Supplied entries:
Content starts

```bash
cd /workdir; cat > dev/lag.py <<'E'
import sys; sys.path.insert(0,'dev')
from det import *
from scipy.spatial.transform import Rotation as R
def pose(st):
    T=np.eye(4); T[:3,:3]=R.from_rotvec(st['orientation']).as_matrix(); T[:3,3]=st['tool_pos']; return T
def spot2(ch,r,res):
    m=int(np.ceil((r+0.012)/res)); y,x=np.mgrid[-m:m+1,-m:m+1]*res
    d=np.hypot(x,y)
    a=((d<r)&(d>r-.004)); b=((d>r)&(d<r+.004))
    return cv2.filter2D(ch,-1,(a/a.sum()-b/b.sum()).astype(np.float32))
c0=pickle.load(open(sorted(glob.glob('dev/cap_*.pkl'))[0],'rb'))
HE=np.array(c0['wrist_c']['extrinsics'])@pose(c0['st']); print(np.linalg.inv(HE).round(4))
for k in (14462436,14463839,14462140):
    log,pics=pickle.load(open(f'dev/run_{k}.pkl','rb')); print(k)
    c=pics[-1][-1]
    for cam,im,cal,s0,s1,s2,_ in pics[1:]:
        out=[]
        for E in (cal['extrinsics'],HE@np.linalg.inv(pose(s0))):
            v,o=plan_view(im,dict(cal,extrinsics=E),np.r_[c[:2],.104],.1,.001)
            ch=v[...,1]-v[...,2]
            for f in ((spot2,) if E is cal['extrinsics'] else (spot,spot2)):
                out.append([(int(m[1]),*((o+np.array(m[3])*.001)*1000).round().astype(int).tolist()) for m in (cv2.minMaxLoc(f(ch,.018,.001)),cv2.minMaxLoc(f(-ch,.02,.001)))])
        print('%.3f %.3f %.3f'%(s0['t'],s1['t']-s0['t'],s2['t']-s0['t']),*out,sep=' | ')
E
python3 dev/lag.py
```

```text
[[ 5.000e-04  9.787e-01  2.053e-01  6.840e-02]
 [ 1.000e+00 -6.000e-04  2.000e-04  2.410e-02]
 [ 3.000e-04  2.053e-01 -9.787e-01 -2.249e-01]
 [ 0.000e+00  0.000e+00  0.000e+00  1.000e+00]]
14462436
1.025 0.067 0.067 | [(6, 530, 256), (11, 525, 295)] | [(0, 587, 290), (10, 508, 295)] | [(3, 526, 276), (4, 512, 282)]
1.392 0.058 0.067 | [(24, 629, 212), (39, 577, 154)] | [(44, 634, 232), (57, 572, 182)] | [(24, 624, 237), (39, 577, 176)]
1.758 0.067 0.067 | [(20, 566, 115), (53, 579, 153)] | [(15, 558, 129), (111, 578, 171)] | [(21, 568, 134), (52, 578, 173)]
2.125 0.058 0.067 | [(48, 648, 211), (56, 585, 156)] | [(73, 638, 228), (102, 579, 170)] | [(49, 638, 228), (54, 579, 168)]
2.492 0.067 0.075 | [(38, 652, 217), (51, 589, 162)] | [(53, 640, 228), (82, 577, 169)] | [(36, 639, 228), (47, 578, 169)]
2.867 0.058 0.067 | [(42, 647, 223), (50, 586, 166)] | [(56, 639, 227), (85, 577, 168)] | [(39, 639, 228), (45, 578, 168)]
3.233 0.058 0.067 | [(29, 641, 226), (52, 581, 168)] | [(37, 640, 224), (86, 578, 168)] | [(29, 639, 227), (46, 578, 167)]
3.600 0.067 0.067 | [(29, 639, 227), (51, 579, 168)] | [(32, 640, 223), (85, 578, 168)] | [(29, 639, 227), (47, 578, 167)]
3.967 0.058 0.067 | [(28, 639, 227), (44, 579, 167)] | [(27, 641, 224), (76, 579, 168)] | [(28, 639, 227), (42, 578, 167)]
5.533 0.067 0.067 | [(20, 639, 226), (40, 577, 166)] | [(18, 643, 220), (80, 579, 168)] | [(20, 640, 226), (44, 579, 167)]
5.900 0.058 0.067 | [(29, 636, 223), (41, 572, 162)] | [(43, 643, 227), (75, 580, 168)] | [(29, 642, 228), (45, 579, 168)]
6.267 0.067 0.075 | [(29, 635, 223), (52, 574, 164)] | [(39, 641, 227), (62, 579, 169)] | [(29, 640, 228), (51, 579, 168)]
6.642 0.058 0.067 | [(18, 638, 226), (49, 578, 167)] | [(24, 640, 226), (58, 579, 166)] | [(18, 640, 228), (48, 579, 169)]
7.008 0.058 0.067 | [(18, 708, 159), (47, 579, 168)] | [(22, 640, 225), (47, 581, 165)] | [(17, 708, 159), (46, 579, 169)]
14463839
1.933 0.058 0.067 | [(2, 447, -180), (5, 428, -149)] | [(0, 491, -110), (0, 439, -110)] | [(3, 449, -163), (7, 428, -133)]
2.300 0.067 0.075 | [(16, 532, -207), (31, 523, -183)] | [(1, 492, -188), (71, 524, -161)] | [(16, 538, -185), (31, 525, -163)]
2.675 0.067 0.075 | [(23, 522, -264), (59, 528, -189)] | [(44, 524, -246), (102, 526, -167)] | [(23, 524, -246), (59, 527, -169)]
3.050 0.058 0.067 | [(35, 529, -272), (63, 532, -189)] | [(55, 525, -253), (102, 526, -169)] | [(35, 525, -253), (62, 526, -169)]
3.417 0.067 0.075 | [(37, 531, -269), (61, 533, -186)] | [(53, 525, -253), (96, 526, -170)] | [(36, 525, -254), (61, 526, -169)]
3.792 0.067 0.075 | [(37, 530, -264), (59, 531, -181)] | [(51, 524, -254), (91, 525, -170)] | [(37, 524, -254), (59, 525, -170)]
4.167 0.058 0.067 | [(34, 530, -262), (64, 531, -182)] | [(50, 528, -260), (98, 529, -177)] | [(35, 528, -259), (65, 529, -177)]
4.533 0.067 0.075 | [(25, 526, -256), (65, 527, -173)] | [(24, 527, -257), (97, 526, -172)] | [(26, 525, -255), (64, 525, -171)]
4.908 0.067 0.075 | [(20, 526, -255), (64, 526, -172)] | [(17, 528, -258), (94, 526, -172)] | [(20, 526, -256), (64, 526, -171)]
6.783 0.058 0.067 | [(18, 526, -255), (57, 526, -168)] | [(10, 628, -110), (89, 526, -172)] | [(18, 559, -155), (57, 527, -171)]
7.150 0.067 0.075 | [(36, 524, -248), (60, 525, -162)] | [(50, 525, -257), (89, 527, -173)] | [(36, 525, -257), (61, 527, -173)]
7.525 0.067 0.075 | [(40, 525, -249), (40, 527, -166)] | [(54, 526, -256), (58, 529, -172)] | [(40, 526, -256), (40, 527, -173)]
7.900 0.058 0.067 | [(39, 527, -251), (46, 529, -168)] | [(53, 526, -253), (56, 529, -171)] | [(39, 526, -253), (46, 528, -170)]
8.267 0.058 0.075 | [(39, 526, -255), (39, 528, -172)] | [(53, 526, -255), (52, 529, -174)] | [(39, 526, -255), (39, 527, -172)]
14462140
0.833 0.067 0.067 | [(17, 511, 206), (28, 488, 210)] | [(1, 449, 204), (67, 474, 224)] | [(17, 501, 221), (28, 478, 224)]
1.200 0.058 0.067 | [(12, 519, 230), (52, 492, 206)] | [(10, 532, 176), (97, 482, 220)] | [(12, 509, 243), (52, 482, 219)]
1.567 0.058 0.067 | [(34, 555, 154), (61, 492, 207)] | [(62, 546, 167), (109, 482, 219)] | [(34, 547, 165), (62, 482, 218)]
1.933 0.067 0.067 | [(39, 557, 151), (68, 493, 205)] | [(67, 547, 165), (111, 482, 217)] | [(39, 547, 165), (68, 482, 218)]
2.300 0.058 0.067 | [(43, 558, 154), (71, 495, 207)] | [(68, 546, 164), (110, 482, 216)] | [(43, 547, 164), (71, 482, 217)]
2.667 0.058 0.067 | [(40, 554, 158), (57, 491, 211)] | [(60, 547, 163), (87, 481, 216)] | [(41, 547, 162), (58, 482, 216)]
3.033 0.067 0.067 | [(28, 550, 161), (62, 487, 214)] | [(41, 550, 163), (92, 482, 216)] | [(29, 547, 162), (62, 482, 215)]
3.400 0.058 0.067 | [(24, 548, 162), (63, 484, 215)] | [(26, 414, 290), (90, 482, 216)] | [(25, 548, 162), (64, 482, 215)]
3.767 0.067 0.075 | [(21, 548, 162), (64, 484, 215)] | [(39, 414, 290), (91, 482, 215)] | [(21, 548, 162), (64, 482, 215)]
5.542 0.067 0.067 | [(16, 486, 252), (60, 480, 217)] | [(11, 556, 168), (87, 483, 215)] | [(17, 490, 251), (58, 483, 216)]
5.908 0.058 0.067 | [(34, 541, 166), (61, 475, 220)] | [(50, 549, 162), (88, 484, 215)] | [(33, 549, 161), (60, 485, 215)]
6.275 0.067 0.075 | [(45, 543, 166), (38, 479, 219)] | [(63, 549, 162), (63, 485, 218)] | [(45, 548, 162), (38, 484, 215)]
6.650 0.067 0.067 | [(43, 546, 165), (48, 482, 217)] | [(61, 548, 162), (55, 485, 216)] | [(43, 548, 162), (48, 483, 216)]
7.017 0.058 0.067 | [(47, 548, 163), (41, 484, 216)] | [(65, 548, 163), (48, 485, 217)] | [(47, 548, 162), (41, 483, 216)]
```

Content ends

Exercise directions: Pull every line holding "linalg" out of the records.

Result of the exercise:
HE=np.array(c0['wrist_c']['extrinsics'])@pose(c0['st']); print(np.linalg.inv(HE).round(4))
        for E in (cal['extrinsics'],HE@np.linalg.inv(pose(s0))):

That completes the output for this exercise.